ADUFA Stakeholder Meeting
February 23, 2017
10:30 a.m. – 11:30 a.m.
Rockville, MD and via WebEx
Section 740A(d)(3) of the Federal Food, Drug, and Cosmetic Act (FD&C Act) requires that at least every 4 months during negotiations with regulated industry FDA will hold discussions with public stakeholders, including representatives of veterinary, patient, and consumer advocacy groups, at which the public may present its views on the reauthorization, including specific suggestions for changes. The purpose of the meeting was to update stakeholders on the progress of the ADUFA IV negotiations and for FDA to gather input from stakeholders on their views on the reauthorization and recommendations for the program. This meeting satisfies the requirement for periodic consultation with public stakeholders in section 740A(d)(3) of the FD&C Act.
- Roxanne Schweitzer, Center for Veterinary Medicine (CVM)
- Steve Vaughn, CVM
- William Flynn, CVM
- Cassie Ravo, CVM
- Sharon Tarbell, CVM
- Petra Garosi, CVM
- Lori Talley, Office of Chief Counsel
- Steve Roach, Food Animal Concerns Trust
- John Curtis, Therio LLC
- Karin Hoelzer, The Pew Charitable Trust
- Nora Wong, The Pew Charitable Trust
- Adrianne Massey, Biotechnology Innovation Organization
- Thomas Gremillion, Food Policy Institute, Consumer Federation of America
- Kathy Vannetta, Elanco
- Angela Anderson, Elanco
FDA provided a brief history of ADUFA performance and financials. FDA provided stakeholders with a timeline for the current ADUFA negotiations. FDA provided an update on the performance enhancements and financial proposals under discussion in the current ADUFA negotiations.
Adrienne Massey from the Biotechnology Innovation Organization stated that she appreciated the willingness to maintain the Barriers to Innovation waiver as this waiver is of great importance to the emerging technology industry.

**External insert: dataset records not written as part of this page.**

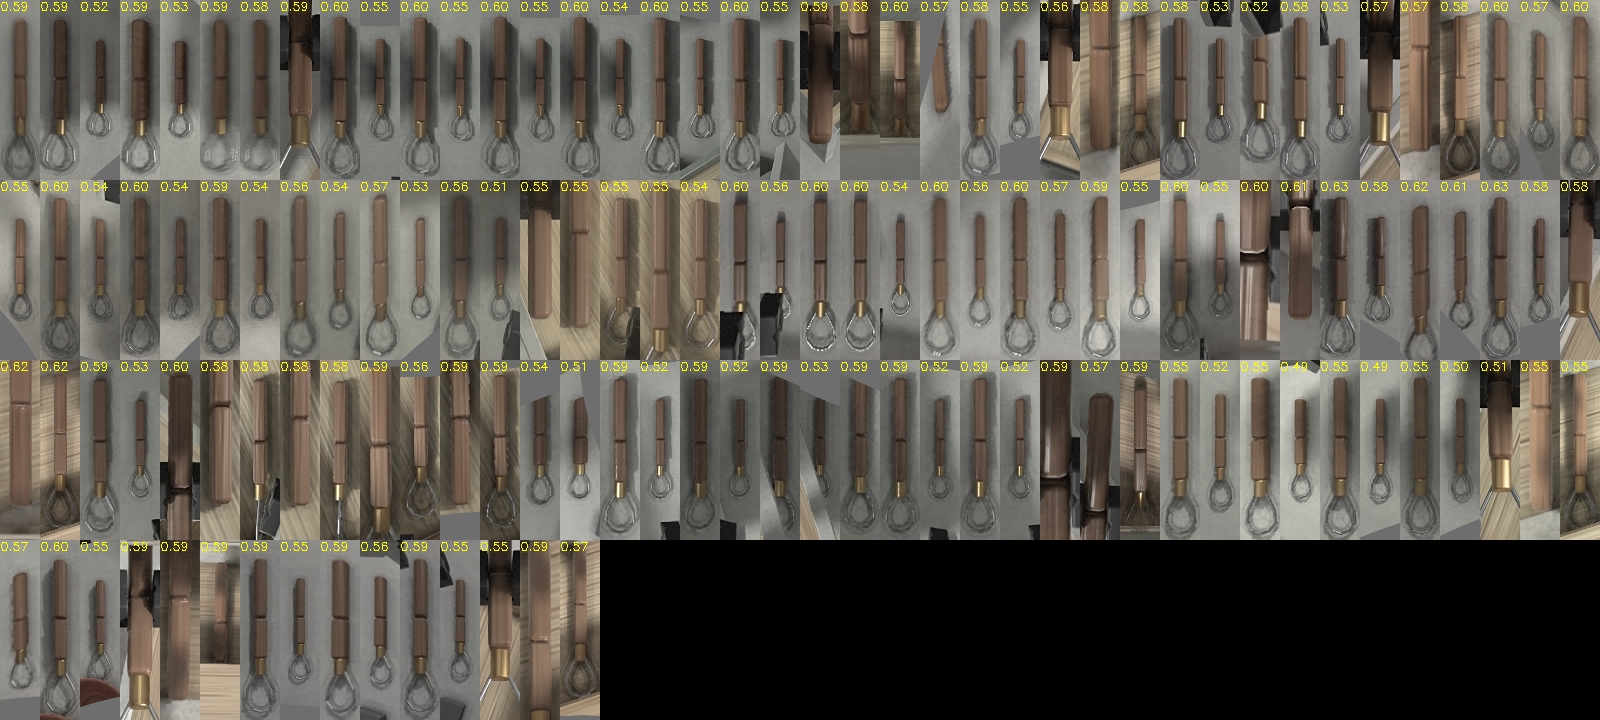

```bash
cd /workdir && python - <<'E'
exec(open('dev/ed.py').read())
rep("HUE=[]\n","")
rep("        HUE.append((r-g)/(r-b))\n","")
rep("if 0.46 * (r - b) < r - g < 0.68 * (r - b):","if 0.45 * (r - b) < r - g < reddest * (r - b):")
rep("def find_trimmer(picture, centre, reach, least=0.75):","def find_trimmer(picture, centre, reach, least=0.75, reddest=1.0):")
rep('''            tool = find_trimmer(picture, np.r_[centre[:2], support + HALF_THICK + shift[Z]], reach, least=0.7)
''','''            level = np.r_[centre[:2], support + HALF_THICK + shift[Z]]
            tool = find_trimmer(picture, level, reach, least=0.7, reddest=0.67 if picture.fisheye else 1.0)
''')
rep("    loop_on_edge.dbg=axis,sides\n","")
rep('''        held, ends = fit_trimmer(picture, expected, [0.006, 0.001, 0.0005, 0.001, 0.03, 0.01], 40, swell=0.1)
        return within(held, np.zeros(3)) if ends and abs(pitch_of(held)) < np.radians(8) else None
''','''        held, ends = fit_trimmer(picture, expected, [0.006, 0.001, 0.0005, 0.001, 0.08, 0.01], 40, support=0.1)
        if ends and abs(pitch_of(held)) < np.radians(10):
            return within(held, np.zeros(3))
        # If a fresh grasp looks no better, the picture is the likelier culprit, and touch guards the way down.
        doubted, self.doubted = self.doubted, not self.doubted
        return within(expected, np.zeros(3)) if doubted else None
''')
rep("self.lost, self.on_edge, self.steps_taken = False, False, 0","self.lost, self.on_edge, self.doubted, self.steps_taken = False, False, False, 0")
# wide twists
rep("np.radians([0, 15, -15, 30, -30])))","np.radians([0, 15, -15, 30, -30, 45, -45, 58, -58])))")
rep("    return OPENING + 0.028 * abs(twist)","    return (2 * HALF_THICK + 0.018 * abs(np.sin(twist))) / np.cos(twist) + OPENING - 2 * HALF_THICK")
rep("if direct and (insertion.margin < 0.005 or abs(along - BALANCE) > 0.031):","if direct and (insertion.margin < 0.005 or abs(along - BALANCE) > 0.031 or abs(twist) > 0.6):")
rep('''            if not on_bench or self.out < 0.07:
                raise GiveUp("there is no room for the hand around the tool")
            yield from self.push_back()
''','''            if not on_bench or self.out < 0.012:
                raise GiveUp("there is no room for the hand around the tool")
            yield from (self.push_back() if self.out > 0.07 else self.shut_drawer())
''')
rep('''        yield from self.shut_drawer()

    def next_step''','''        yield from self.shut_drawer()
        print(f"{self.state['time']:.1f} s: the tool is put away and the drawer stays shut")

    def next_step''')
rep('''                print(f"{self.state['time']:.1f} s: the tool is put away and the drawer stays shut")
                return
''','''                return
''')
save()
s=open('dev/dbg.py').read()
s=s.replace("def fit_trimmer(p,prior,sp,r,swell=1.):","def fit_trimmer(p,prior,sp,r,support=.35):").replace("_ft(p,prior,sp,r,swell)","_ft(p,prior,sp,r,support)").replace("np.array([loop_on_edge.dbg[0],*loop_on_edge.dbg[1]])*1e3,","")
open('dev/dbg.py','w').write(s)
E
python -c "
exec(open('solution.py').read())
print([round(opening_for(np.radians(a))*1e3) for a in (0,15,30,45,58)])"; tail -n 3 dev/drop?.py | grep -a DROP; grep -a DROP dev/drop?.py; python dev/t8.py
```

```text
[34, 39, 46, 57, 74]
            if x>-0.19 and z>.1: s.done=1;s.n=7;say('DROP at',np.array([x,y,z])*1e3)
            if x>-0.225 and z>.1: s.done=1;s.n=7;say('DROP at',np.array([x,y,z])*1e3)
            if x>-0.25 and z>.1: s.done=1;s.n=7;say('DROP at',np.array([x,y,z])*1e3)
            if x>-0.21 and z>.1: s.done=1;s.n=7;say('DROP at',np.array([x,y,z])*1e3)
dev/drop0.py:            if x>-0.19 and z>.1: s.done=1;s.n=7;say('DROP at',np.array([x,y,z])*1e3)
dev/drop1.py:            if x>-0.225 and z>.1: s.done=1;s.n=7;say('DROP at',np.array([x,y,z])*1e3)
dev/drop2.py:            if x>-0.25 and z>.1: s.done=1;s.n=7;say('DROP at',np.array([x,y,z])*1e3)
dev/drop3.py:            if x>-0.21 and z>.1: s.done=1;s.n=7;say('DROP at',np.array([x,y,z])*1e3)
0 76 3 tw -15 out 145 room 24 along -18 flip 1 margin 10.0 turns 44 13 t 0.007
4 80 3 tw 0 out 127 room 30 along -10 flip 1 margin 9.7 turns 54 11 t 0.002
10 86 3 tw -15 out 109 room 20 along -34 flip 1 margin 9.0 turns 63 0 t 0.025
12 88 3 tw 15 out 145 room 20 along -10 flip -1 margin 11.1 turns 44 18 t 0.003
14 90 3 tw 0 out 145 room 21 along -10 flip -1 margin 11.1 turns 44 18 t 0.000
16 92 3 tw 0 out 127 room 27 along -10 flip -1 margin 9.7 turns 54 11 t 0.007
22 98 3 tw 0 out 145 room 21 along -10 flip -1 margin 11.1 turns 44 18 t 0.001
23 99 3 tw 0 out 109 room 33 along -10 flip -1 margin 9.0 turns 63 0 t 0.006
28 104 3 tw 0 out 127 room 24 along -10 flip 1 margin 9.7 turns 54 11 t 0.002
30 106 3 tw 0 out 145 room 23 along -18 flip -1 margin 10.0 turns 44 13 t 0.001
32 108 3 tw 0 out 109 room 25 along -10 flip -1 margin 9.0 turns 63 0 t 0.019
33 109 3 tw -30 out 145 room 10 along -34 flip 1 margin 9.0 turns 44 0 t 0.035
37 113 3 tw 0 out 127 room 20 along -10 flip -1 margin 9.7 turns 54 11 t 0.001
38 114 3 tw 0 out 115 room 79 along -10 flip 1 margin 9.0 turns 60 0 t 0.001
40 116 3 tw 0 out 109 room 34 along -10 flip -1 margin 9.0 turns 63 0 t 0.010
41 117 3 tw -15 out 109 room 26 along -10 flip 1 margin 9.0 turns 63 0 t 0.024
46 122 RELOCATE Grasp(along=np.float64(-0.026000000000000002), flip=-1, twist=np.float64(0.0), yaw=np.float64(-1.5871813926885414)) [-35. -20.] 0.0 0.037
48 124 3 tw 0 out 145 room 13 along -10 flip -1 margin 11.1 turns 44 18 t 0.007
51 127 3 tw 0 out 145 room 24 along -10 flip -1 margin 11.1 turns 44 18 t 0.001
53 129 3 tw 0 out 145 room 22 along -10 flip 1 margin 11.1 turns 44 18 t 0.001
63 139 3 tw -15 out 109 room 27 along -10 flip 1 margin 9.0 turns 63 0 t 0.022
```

Steve Roach from the Food Animal Concerns Trust appreciates the enhancements in reporting antimicrobial sales and distribution information and is looking forward to the inclusion of species-specific information in the data that FDA collects from animal drug sponsors. He is looking for an expansion of the program to look at Veterinary Feed Directive distribution data and sales data. He is interested in seeing ADUFA funding used for post approval activities such as NARMS and collection of sales data. Mr. Roach inquired about the work on Animal Drug Availability Act (ADAA) combinations. FDA stated that the discussion on the ADAA combinations is exclusively related to the review process and would in no way change any of the standards for approval.
Thomas Gremillion from the Consumer Federation of America and Safe Food Coalition expressed concern about the inappropriate use of antibiotics, food safety, and foodborne illness. Mr. Gremillion would like to see expanded data collection under Section 105 of ADUFA that would enable us to better gauge where to focus future data collection and determine targets of public health concern. He would like FDA to consider a prohibition on disease prevention claims and include durations of use on antibiotics of human medical importance.
Continued Open Comment Period
Public comments will be accepted through December 2017, electronically via the Federal eRulemaking Portal http://www.regulations.gov, or in writing to the Division of Dockets Management (HFA-305), Food and Drug Administration, 5630 Fishers Lane, Rm 1061, Rockville, MD 20952. All comment submissions received must reference Docket No. FDA-2011-N-0656 for ADUFA.